L'éthique en affaires, c'est la capacité à prendre la décision juste et efficace dans une situation donnée en respectant les intérêts des partenaires professionnels.
L'éthique est donc au centre du triangle Morale, Déontologie, Vertu. En déclinant ces trois axes en réponses potentielles à des situations concrètes, en établissant des scénarios ou des simulations des conséquences des décisions prises dans des situations à risques, l'éthique permet d'établir une matrice de décision permanente et objective sans pour autant se substituer à la responsabilité du décideur.
De ce fait et contrairement à la morale, la déontologie et la vertu, l'éthique n'est en aucune façon incompatible avec la performance, au contraire.
L'ÉTHIQUE, UN LEVIER DE PERFORMANCE
L'éthique est même une compétence professionnelle clé pour les décideurs. Cette capacité à identifier les situations sensibles, à connaître ses mécanismes de décision et à donner de la cohérence aux actes de management fait partie des outils que le leader met en œuvre à chaque décision. L'identification des situations à risques éthiques et leur prévention par l'adoption d'une charte éthique claire ou de règles de conduite permettent de mieux gérer le stress éthique des collaborateurs.
L'éthique permet de donner du sens à l'action, elle participe à un management par les valeurs et par l'exemple. Elle devient un outil d'aide à la décision ; dans des environnements complexes aux enjeux croissants, elle participe à donner du confort aux décideurs en leur ôtant une part de subjectivité souvent crainte et combattue par l'inaction.
En augmentant la zone d'autonomie des collaborateurs, en leur donnant des repères et en favorisant des relations de confiance, l'éthique développe la performance individuelle des employés. Elle est donc un levier sur lequel l'Entreprise va pouvoir agir pour développer sa propre performance.
L'Entreprise va donc chercher à acquérir et à développer cette compétence clé en l'instaurant d'une part comme nouveau critère de sélection à l'embauche et d'autre part comme méthode de management, à travers la formation des cadres.
L'ÉTHIQUE, CRITÈRE DE SÉLECTION À L'EMBAUCHE !
Lorsqu'elle recrute des jeunes diplômés de l'enseignement supérieur, l'Entreprise va s'attacher à détecter cette compétence éthique chez les candidats. Que ce soit au travers des expériences professionnelles, associatives, sportives ou culturelles, le recruteur va tâcher de quantifier le potentiel éthique, c'est-à-dire cette capacité à prendre la meilleure décision dans des environnements complexes et changeants. Le CV, la lettre de motivation et a fortiori l'entretien devront donc permettre cette détection et le candidat, au-delà de sa formation et de son projet, devra convaincre de son adéquation éthique avec son interlocuteur. Il ne postulera pas de la même manière au WWF, au TCS, chez Microsoft ou à BNP Paribas.

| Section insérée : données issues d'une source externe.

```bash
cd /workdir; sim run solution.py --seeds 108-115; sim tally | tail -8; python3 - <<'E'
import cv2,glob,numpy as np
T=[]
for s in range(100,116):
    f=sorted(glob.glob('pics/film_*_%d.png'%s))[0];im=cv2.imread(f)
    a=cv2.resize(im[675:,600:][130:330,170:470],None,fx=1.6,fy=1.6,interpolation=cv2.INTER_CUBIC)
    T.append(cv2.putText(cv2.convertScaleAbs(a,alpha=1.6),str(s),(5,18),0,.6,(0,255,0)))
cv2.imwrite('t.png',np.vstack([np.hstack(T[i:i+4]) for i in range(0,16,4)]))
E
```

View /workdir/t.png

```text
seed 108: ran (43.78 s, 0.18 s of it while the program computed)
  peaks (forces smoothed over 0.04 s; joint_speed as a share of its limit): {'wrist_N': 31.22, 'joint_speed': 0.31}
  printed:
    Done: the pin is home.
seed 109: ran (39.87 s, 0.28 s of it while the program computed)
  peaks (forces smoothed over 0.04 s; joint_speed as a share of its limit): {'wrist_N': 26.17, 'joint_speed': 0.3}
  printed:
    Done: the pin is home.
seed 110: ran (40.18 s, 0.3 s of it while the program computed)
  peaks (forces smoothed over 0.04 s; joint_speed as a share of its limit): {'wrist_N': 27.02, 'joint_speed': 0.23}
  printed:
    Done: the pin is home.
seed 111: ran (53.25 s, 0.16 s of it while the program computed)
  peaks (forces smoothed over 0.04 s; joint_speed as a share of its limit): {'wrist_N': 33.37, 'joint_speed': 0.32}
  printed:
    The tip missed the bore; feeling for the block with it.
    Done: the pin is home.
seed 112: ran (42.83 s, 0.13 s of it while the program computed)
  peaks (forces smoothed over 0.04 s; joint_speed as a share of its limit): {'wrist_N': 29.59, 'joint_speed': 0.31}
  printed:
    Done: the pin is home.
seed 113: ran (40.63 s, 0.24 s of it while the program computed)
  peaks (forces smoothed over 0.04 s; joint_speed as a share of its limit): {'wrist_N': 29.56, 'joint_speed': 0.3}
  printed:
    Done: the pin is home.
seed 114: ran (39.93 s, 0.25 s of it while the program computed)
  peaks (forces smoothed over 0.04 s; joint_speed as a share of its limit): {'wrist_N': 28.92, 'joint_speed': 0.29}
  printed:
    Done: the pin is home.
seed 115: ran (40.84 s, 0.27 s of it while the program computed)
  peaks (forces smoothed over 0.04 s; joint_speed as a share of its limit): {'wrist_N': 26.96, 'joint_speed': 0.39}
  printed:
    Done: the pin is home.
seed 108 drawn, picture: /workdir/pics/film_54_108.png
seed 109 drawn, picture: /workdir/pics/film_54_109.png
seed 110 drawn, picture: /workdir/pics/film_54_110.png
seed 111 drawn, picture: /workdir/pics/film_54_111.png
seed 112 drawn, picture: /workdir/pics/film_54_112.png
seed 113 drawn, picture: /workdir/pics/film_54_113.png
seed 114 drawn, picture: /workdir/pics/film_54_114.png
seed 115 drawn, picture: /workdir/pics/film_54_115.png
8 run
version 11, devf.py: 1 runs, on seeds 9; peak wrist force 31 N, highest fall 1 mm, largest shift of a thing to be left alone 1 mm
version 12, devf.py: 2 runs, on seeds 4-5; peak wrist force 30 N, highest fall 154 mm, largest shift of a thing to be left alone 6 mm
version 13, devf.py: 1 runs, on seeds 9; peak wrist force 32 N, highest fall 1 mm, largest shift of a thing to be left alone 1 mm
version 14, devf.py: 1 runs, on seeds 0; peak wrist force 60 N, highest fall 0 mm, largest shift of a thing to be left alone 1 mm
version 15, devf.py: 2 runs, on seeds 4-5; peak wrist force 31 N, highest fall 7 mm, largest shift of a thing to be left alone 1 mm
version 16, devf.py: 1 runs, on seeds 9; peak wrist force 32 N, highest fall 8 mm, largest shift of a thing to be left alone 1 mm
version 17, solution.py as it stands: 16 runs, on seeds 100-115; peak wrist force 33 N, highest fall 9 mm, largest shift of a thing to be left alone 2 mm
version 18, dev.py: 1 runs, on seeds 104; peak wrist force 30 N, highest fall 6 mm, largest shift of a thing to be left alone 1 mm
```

Et quelle compétence le recruteur lui-même va-t-il mettre en jeu dans cette action de sélection ? Son intuition ? Ses influences ? Sa technique ? Non, bien sûr. C'est bien son éthique personnelle qui, seule, lui permettra de prendre la décision juste et efficace.
L'ÉTHIQUE, ENJEU DE FORMATION POUR LES MANAGERS
Non contente de chercher à recruter des jeunes à haut potentiel disposant de cette capacité, l'Entreprise va tâcher de la développer à travers des actions de formation.
Ce qui fait la différence entre le manager et le leader, c'est sa capacité à avoir une vision, à décider dans des contextes difficiles, à fédérer les énergies autour de lui, à durer en s'adaptant. en bref, c'est une éthique personnelle forte. Or le leadership est un facteur de développement durable. Il n'est donc pas étonnant que l'Entreprise cherche à substituer le leadership au management. Des formations au " Management par l'éthique " sont proposées depuis quelques mois, et rencontrent déjà un certain écho.
Ainsi, en quelques années, l'éthique est passée pour les cadres d'aujourd'hui et de demain d'un statut de posture luxueuse (nice to have) à celui de comportement impérieux (mandatory), facteur de performance et de réussite individuelle.